American Theatre Web
(Andy Propst) With the addition of Macy to the ensemble that also includes Raul Esparza and Elisabeth Moss, director Neil Pepe's staging of the play seems to be newly minted, and for anyone who saw the show when it opened last October, a return visit seems almost required. For theatergoers who have not taken the show about a pair of viperous film executives and the young woman who finds herself embroiled in their lives, it's probably never been a better time to catch the show.
(Joe Dziemianowicz) Piven gave a solid performance. But Mamet's comedy of movieland wheeler-dealers and the tug of war between art and commerce is zestier and zippier now. The play remains a bantamweight affair (a swift 85 minutes), but Macy deepens the dynamics all around.

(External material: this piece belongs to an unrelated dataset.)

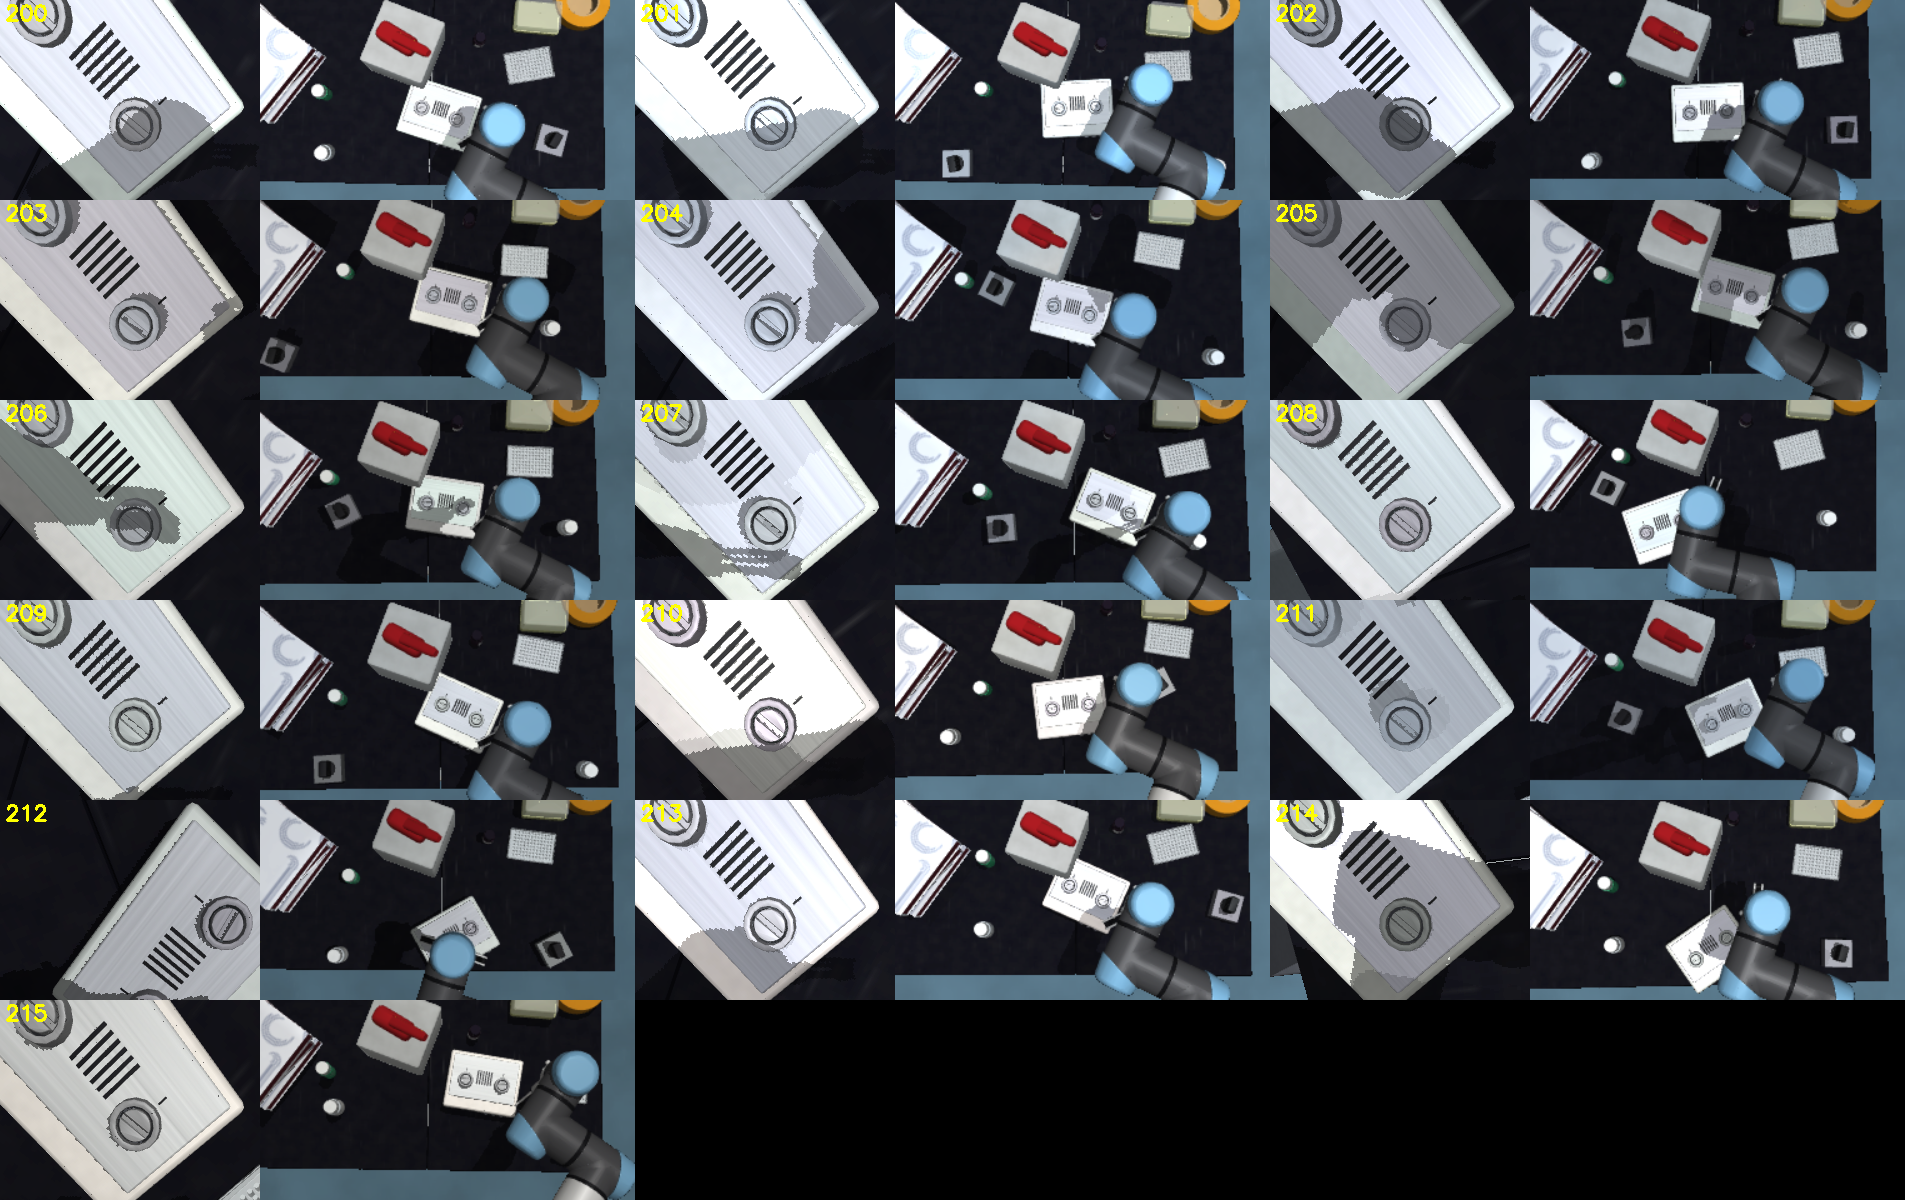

(Michael Kuchwara) Well, there's an upside to Jeremy Piven's highly publicized departure last month from the Broadway revival of "Speed-the-Plow." David Mamet's scabrous comedy of Hollywood high jinks has gotten even better...Macy's expertise with Mamet's quicksilver repartee shows. He's confident with the language, batting it back and forth with the skill of a tennis ace. The actor plays Bobby Gould, a movie studio executive who is being dangled a hot property, a surefire prison buddy picture...Brashness is tempered by experience, although Bobby still can go for the jugular when the need arises. Only he does it with more quiet authority.